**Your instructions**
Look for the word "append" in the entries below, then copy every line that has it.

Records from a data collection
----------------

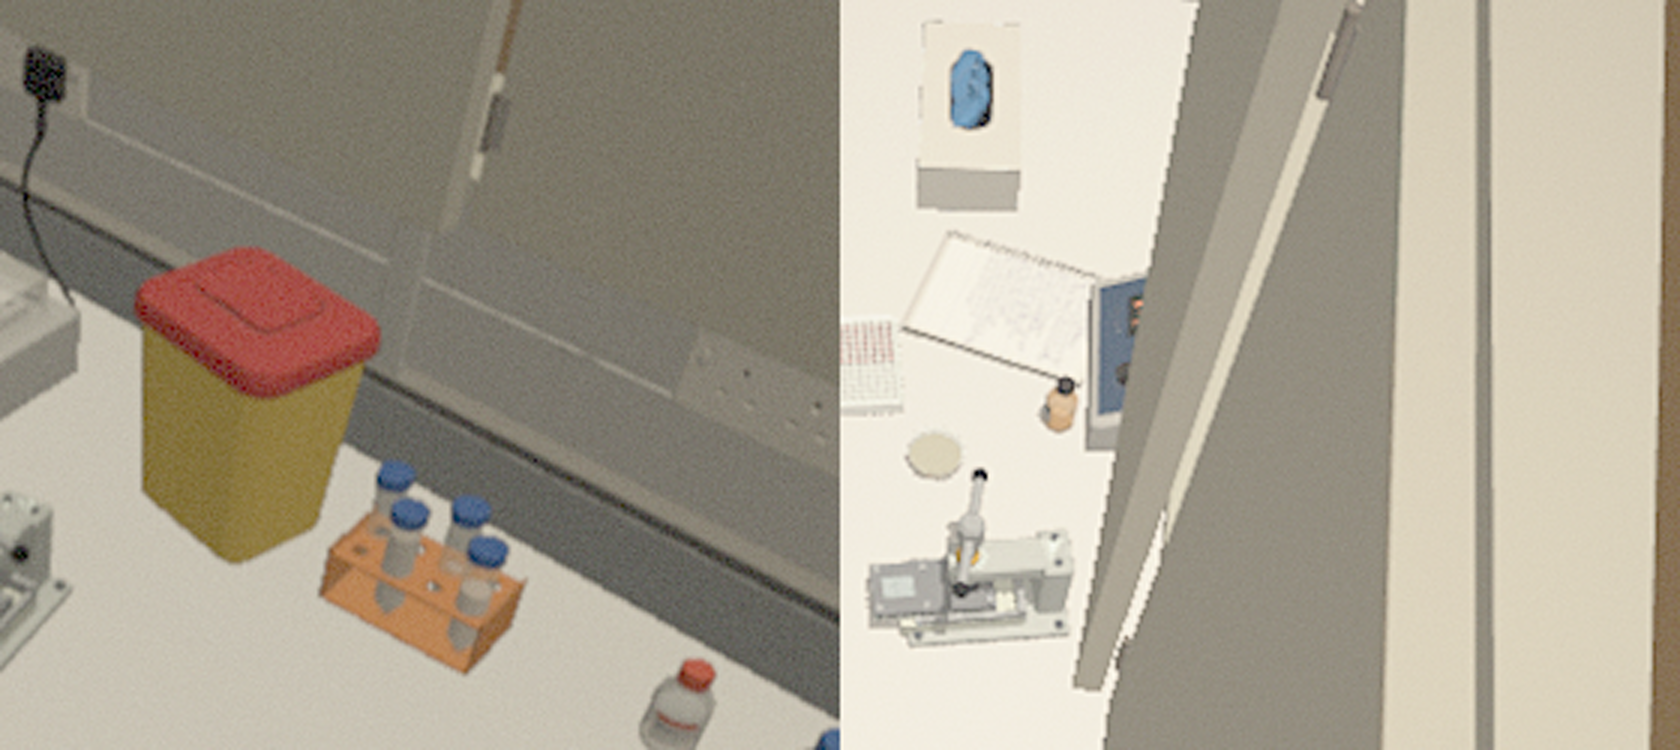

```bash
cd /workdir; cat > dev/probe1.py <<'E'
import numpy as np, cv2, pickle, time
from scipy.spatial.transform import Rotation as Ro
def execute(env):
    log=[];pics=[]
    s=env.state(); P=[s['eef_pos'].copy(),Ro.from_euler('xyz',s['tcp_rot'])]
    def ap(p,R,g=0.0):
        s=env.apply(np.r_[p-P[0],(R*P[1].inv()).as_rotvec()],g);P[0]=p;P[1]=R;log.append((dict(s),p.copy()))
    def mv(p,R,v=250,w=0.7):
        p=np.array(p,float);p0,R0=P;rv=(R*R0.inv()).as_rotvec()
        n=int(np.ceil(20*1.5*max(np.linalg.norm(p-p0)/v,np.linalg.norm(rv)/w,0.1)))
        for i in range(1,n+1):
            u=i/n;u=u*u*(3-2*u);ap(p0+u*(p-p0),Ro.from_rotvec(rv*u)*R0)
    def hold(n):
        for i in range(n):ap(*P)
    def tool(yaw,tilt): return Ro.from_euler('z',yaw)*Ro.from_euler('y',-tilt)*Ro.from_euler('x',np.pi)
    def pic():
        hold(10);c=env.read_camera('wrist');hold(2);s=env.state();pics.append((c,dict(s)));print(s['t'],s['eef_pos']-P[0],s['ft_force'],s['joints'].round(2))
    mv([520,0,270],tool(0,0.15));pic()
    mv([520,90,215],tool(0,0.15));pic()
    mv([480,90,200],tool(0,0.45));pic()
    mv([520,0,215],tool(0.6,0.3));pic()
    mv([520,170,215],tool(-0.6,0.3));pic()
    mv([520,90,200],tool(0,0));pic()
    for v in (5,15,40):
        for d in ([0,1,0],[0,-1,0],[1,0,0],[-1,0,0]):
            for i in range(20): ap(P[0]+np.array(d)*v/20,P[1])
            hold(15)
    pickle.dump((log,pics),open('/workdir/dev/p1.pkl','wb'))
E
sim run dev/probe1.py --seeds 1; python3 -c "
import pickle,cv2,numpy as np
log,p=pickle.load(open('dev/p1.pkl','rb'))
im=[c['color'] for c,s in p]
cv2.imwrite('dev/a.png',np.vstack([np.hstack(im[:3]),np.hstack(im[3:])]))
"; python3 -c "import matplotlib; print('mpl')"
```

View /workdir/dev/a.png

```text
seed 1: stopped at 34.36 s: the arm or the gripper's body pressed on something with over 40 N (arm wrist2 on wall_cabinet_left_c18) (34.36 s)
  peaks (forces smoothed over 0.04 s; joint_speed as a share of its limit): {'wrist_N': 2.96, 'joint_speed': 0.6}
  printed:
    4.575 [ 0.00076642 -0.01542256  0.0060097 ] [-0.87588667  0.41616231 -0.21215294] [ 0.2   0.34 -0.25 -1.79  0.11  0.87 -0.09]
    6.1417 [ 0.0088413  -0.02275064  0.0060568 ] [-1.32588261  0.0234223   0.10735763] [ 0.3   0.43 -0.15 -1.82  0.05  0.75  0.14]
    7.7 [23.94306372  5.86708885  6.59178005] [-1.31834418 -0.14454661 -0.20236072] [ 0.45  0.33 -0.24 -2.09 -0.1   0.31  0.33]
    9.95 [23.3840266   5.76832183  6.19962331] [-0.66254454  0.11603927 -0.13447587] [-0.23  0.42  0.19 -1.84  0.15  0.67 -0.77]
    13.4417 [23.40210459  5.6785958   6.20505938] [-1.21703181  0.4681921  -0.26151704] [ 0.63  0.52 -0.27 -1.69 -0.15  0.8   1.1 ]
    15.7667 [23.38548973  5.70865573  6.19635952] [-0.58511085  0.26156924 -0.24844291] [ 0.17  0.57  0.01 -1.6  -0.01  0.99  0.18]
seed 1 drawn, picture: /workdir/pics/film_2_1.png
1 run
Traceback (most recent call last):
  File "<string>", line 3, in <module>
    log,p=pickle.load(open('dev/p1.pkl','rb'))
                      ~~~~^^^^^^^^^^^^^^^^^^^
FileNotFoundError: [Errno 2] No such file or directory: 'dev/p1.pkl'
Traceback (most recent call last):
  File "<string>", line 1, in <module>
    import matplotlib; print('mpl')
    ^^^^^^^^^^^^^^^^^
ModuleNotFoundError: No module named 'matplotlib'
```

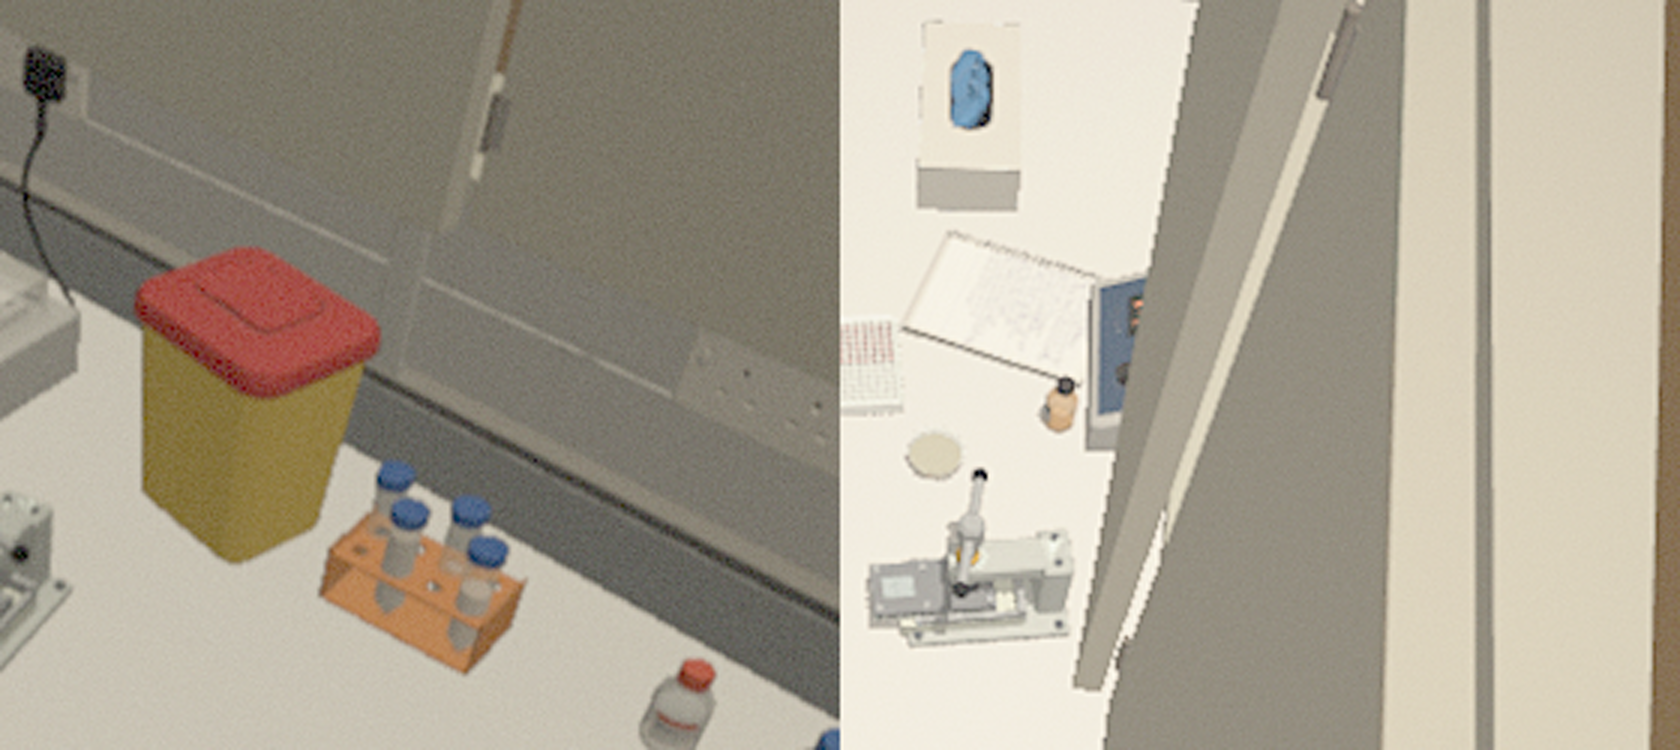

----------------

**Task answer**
        s=env.apply(np.r_[p-P[0],(R*P[1].inv()).as_rotvec()],g);P[0]=p;P[1]=R;log.append((dict(s),p.copy()))
        hold(10);c=env.read_camera('wrist');hold(2);s=env.state();pics.append((c,dict(s)));print(s['t'],s['eef_pos']-P[0],s['ft_force'],s['joints'].round(2))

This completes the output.